Ada tiga rincian tentang kulit hewan dari tinjauan suci dan tidaknya:
Pertama, suci.
Yaitu kulit hewan halal dimakan yang mati karena disembelih secara syar’i. Hukumnya suci berdasarkan kesepakatan seluruh ulama. Karena sembelihan yang Syar’i telah menjadikan seluruh tubuh hewan menjadi halal dan suci, kecuali darah yang mengalir, contohnya seperti kulit sapi, kambing, kelinci dll. Hukum suci di sini berlaku baik sesudah disamak ataupun sebelum disamak, artinya disamak ataupun tidak, kulitnya sudah suci.
Kedua, suci setelah disamak.
Yaitu kulit hewan yang halal dagingnya’ seperti sapi, kambing, kelinci dll, namun mati bukan karena sembelihan yang syar’i atau mati sebagai bangkai. Hukum kulit hewan yang seperti ini najis, bisa berubah menjadi suci dan boleh dimanfaatkan jika telah disamak. Dalilnya adalah sabda Nabi -shallallahu’alaihi wa sallam- kepada seorang budak milik Maimunah -radhiyallahu’anha- saat kambing pemberian untuknya mati:
هَلَّا أَخَذْتُمْ إِهَابَهَا فَدَبَغْتُمُوهُ فَانْتَفَعْتُمْ بِهِ
“Mengapa kamu tidak ambil saja kulitnya lalu kamu samak agar supaya bisa dimanfaatkan?”
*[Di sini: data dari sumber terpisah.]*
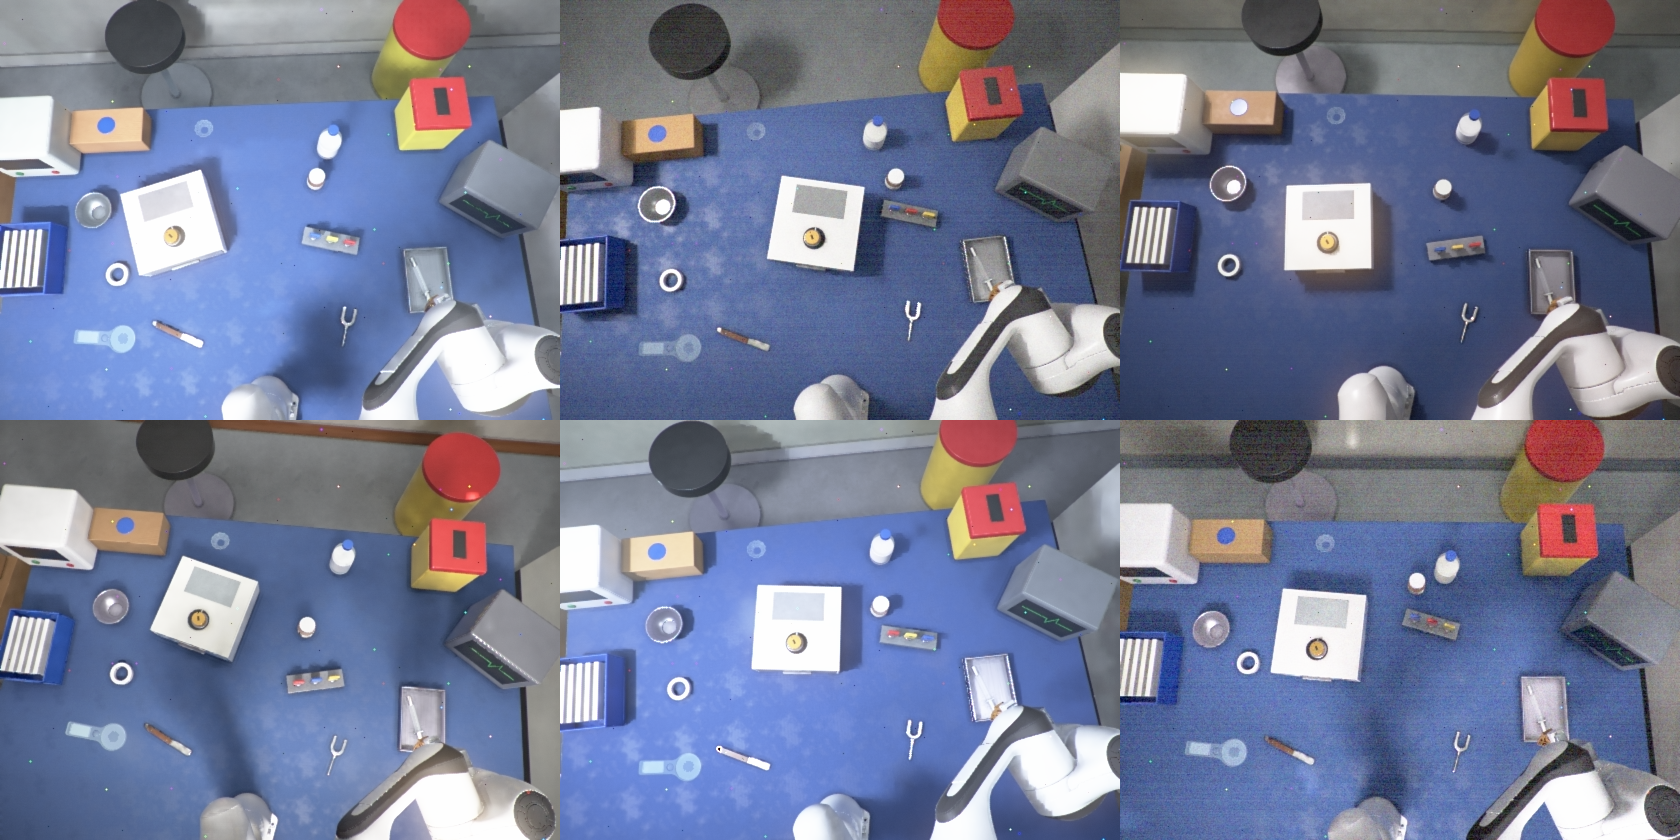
Mereka berkata, “Kamibing ini sudah menjadi bangkai.”
Nabi menjawab,
إِنَّمَا حَرُمَ أَكْلُهَا
“Yang haram itu hanya memakannya.” (HR. Muslim)
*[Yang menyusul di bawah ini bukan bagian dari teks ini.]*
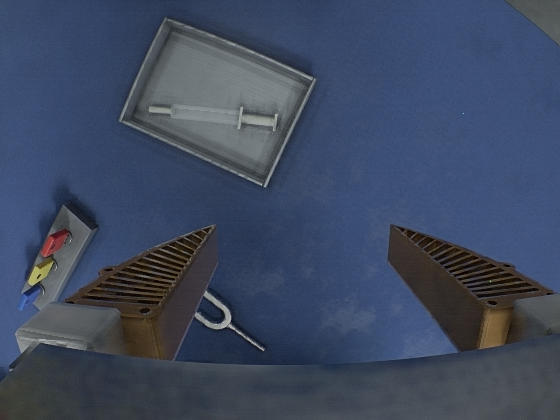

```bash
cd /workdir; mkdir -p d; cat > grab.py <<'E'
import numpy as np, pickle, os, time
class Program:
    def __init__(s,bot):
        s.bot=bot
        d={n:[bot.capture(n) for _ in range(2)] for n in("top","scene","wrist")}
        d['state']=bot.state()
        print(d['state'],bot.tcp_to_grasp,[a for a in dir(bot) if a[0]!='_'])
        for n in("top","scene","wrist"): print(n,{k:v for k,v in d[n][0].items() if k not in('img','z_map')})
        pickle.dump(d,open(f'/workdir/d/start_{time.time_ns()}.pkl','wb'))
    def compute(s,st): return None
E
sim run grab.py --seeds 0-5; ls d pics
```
Ketiga, najis; baik sebelum disamak atau setelah disamak.
Yaitu segala kulit hewan yang haram dimakan, seperti kulit babi, singa, harimau, anjing dll. Samak tidak bisa mengubahnya menjadi suci. Karena Nabi -shallallahu’alaihi wa sallam- bersabda,
دباغها ذكاتها
“Samaknya kulit bangkai sama seperti sembelihannya.” (HR. An-Nasai)
Di dalam hadis ini Nabi -shallallahu’alaihi wa sallam- menyamakan samak dengan menyembelih, maksudnya adalah, sebagaimana menyembelih dapat mensucikan dan menghalalkan hewan yang halal, maka demikian pula fungsi samak, ia dapat mensucikan dan menghalalkan pemanfaatan kulit hewan yang halal yang mati sebagai najis yaitu bangkai. Sehingga kulit babi, anjing dan hewan haram lainnya, tetaplah najis meskipun disamak. Artinya, samak tidak dapat mensucikan kulit hewan yang seperti itu. Sebagaimana sembelihan tidak akan pernah bisa menghalalkan babi dan anjing.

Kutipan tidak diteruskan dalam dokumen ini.